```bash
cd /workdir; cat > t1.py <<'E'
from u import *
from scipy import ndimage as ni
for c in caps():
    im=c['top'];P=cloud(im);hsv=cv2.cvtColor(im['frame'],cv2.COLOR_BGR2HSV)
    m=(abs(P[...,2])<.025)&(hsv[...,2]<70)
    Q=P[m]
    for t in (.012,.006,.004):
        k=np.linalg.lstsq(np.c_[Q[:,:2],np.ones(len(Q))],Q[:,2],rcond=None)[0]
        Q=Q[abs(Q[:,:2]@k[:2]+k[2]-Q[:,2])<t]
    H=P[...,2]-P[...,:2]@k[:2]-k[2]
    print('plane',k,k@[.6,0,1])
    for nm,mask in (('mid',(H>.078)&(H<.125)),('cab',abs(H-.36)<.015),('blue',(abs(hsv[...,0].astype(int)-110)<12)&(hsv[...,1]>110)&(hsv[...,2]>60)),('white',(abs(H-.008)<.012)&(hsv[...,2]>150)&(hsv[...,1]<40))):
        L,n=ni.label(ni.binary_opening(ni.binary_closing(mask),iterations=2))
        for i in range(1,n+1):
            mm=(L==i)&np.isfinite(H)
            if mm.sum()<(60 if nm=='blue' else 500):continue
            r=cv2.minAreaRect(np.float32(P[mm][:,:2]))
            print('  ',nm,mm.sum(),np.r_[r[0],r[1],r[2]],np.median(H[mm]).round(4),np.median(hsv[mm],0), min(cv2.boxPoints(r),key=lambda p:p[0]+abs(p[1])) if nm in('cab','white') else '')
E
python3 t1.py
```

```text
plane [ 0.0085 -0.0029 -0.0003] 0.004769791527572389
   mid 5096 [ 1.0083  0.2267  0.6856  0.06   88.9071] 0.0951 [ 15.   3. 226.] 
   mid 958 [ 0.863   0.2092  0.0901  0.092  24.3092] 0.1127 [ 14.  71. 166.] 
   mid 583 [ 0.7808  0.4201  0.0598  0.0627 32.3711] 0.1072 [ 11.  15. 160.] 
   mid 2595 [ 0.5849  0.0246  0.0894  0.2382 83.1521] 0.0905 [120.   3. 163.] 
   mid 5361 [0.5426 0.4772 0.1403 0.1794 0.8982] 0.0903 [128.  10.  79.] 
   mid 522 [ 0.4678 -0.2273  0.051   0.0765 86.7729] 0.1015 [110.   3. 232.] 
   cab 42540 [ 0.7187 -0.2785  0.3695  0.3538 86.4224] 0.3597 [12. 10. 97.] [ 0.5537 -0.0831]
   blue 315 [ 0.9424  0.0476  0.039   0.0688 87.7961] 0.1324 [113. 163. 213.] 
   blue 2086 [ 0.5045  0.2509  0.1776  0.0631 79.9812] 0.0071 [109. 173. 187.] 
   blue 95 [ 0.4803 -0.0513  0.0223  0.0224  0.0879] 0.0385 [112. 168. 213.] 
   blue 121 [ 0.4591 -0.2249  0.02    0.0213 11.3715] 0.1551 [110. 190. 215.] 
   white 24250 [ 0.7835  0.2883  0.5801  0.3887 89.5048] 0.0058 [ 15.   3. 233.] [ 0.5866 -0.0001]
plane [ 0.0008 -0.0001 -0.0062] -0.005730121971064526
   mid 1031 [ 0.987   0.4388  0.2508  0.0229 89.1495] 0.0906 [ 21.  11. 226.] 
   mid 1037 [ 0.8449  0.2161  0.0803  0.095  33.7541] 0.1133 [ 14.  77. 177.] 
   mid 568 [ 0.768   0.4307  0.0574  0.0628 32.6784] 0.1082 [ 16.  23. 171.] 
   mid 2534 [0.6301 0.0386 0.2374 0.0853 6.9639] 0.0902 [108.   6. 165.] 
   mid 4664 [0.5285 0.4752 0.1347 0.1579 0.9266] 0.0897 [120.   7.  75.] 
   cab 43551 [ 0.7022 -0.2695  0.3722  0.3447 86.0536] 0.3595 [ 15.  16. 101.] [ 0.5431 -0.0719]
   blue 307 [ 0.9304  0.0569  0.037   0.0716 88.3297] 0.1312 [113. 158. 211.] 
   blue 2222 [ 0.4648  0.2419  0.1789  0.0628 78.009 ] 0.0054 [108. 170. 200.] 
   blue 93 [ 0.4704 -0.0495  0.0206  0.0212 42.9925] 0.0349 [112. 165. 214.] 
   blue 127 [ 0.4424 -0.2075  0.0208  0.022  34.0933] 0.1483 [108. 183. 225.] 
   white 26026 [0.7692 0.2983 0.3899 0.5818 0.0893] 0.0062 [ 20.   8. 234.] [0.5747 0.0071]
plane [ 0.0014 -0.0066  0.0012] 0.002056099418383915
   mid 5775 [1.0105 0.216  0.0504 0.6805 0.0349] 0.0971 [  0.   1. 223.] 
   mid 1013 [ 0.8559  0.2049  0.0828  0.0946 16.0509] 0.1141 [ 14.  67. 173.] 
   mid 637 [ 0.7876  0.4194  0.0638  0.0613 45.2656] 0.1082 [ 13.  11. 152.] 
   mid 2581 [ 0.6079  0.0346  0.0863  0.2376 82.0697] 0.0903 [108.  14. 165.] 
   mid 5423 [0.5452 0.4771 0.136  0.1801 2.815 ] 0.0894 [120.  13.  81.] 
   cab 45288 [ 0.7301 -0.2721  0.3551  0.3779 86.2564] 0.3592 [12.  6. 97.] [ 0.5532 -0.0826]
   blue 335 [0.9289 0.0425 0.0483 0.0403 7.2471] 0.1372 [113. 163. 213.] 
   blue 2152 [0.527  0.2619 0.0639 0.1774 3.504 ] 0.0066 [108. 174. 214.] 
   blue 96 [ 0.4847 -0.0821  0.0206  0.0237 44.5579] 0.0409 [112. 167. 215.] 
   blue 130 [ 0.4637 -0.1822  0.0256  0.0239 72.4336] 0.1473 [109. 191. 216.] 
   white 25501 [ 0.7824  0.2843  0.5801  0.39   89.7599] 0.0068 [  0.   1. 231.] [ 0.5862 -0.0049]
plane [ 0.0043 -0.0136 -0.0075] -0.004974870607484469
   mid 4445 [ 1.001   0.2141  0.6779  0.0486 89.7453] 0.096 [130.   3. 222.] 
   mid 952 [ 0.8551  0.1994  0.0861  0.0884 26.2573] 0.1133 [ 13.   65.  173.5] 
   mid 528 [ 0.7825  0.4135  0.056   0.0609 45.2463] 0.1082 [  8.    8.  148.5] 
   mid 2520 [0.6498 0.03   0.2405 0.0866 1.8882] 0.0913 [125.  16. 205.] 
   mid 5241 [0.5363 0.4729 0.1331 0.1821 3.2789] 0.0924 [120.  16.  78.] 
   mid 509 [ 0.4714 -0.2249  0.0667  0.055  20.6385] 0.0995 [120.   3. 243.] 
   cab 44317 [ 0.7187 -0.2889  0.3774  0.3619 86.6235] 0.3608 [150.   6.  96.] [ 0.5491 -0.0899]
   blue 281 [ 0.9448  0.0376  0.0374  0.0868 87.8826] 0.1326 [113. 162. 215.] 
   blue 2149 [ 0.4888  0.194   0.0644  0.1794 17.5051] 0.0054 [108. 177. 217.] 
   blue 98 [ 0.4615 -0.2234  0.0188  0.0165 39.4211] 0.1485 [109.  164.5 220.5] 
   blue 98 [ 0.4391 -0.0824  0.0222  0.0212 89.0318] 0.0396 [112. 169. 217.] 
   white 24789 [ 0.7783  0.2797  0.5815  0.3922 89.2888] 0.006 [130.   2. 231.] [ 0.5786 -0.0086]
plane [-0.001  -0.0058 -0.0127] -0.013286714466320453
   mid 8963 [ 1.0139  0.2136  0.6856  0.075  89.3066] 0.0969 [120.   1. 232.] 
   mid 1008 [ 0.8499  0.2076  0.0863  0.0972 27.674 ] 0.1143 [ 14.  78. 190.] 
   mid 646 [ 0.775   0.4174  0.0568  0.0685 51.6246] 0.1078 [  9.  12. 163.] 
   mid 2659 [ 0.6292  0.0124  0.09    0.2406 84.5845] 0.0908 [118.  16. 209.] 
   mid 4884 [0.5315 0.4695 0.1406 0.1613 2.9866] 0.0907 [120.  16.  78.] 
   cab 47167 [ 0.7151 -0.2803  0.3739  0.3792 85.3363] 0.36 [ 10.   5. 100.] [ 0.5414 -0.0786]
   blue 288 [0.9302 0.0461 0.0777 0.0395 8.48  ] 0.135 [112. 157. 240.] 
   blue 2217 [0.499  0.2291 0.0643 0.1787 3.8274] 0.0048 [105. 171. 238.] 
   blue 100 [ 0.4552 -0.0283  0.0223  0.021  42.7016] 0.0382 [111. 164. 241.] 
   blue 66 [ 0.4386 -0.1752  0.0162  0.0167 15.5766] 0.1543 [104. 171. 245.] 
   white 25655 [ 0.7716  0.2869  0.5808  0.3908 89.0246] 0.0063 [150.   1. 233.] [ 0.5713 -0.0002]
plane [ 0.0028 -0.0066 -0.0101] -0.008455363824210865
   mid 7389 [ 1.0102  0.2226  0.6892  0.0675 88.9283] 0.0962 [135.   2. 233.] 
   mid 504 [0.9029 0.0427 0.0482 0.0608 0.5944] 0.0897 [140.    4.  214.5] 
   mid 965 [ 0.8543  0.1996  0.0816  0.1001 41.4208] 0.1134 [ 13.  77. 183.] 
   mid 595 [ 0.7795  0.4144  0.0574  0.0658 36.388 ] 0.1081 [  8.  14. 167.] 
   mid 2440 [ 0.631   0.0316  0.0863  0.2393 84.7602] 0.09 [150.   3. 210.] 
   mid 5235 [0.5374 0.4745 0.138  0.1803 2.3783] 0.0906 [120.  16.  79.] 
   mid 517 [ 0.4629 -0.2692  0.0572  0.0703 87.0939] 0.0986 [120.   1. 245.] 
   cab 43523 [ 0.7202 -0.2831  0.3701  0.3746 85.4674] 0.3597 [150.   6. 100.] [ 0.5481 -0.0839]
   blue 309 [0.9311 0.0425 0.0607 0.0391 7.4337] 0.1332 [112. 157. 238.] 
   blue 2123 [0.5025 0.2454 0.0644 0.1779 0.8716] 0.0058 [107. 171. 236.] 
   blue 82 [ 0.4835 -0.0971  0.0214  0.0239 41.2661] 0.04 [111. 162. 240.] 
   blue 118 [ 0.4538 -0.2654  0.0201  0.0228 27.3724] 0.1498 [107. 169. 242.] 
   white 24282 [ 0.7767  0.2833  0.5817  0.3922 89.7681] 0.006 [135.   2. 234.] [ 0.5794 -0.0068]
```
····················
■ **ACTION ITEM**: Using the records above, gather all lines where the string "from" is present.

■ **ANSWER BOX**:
from u import *
from scipy import ndimage as ni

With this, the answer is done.